Formula for cashless exercise of NQSO

A

Exercise cost = number of shares x discounted cost

Ordinary income tax = (FMV - exercise price) x (# shares) x tax rate

Determining number of shares to cover cost = (exercise cost + income tax) / FMV

35
Q

What is the tax calculation for employee stock purchase plans?

A

Discount (difference between FMV and discounted price) x number of shares = ordinary income

FMV at sell - FMV at exercise x number of shares = capital gains

36
Q

How do Employee Stock Purchase Plans work?

A

Employees are offered ESPP and set aside up to 20% of their pay into a brokerage account. On the purchase date, employer will use saved money to purchase stocks at up to 15% discount from either the purchase price or offering price (loopback provision). When sold, assuming at least 2 years from purchase, the discounted (up to 15%) amount will be taxed at ordinary income and the rest as long-term capital gains.

37
Q

What is the concept of equity-based compensation plans?

A

That the success of the company is reflected in the compensation paid to the executive

38
Q

What is a restricted stock plan?

A

A form of equity compensation that gives an executive the right to receive stocks at some point in the future when conditions are met (restrictions lifted) or a vesting period is over. If those conditions are not met, the stock is forfeited.

39
Q

What are the taxation rules on restricted stock plans?

A

Stock sold to the employee is not taxed within the restricted period because the restricted status put the stock at substantial risk of forfeiture. Although the employee may opt to pay taxes at grant under a 83(b) election.

There is risk to that. Stocks could tank, executive could leave, etc.

Once exercised, ordinary income tax is levied if previous election was not made. If sold under a year, gains are ordinary income. After a year, they are LTCG.

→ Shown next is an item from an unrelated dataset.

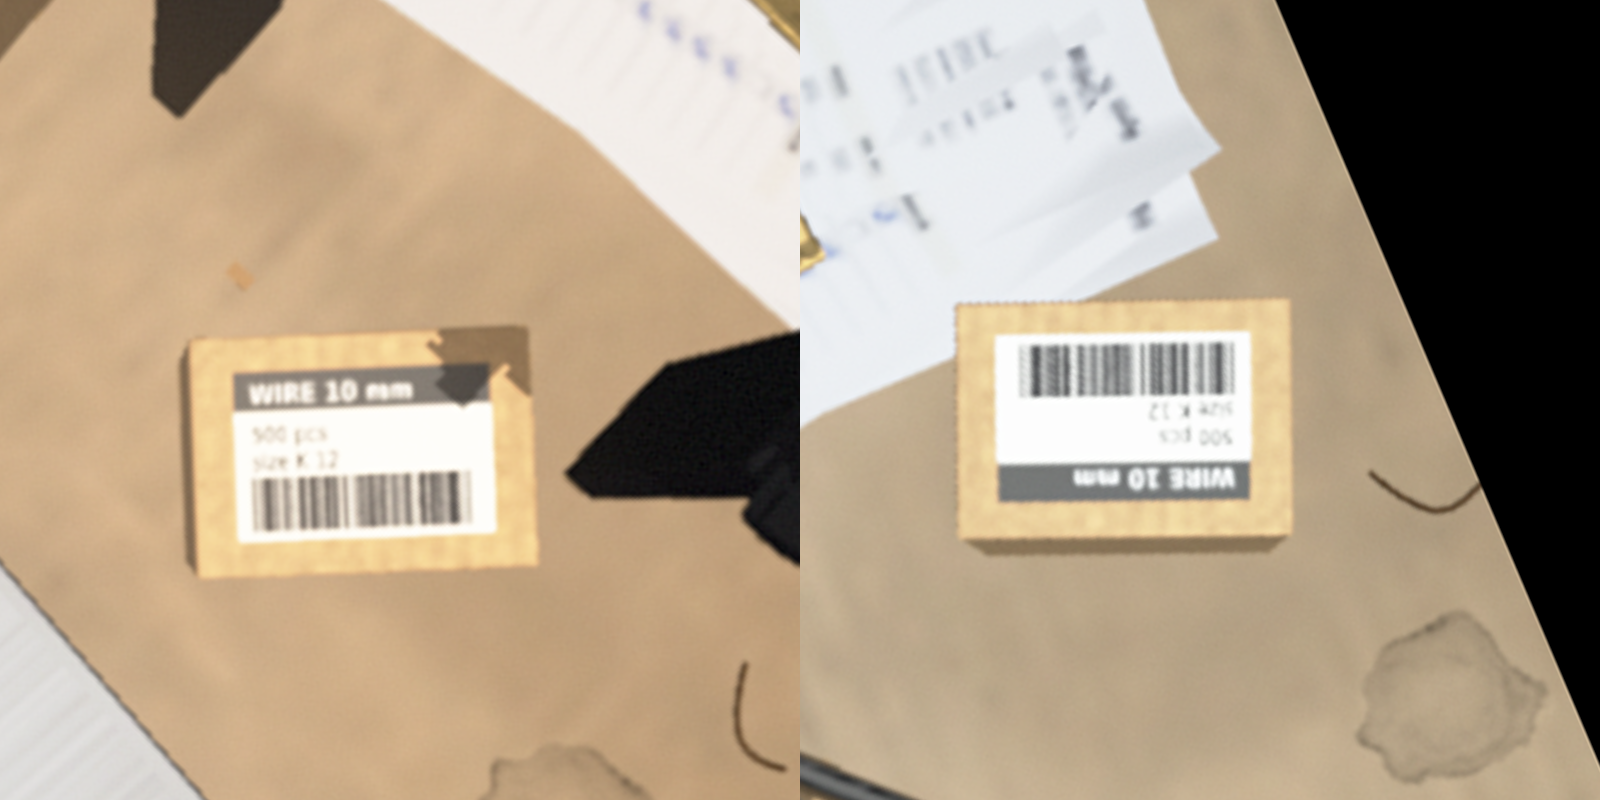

If 83(b) was made, then no taxes are owed when exercised and when sold, the sale is considered LTCG.

40
Q

What is a Stock Appreciation Right (SAR)?

A

It is a grant of stock which only pays the difference between the FMV at grant and the FMV at exercise. The SAR either pays out in cash or additional stock at FMV. Ordinary income rates apply either way.

41
Q

What is a performance unit or share plan?

A

A performance-based plan is reward-based where compensation is earned as a result of stock growth from the time of grant to the specified term period. The compensation for growth is a percentage of company stock, cash, or both. This is taxed as income tax in the year it is received.

42
Q

What are phantom stock plans?

A

A form of a long-term incentive used to award executives with potential value and is cashless. A phantom stock grant is recorded in the financial records and that stock earns gains and losses, dividends, etc. When exercised, the entire amount is ordinary income

43
Q

What is a junior stock plan?

A

A performance incentive plan which defers taxation. A new class of stock is established with diminished rights and at a diminished cost. Very little value in the company. After a certain time, the shares are automatically converted into regular stock after the incentive goals are reached. Best case, no taxes are realized until the stock is ultimately sold at LTCG.

44
Q

What are the golden parachute tax rules?

A

Base amount = average compensation received over last 5 years

Safe harbor is given to severance payments when the payments are less than the three times the base amount

When the payments are greater than three time the base amount, then it is a parachute payment and the excess (above the base amount) is subject to 20% excise tax for the employee and the employer cannot take an expense deduction for the excess.

Ex: $400,000 severance, base amount $100,000. Severance is over by $100,00 so the entire excess, $300,000 is now subject to a 20% excise tax

45
Q

What are tin parachutes?

A

Similar to golden parachutes, but less likely to be subject to the excise tax because these are for middle management and less likely to be valuable enough to exceed 3x base amount.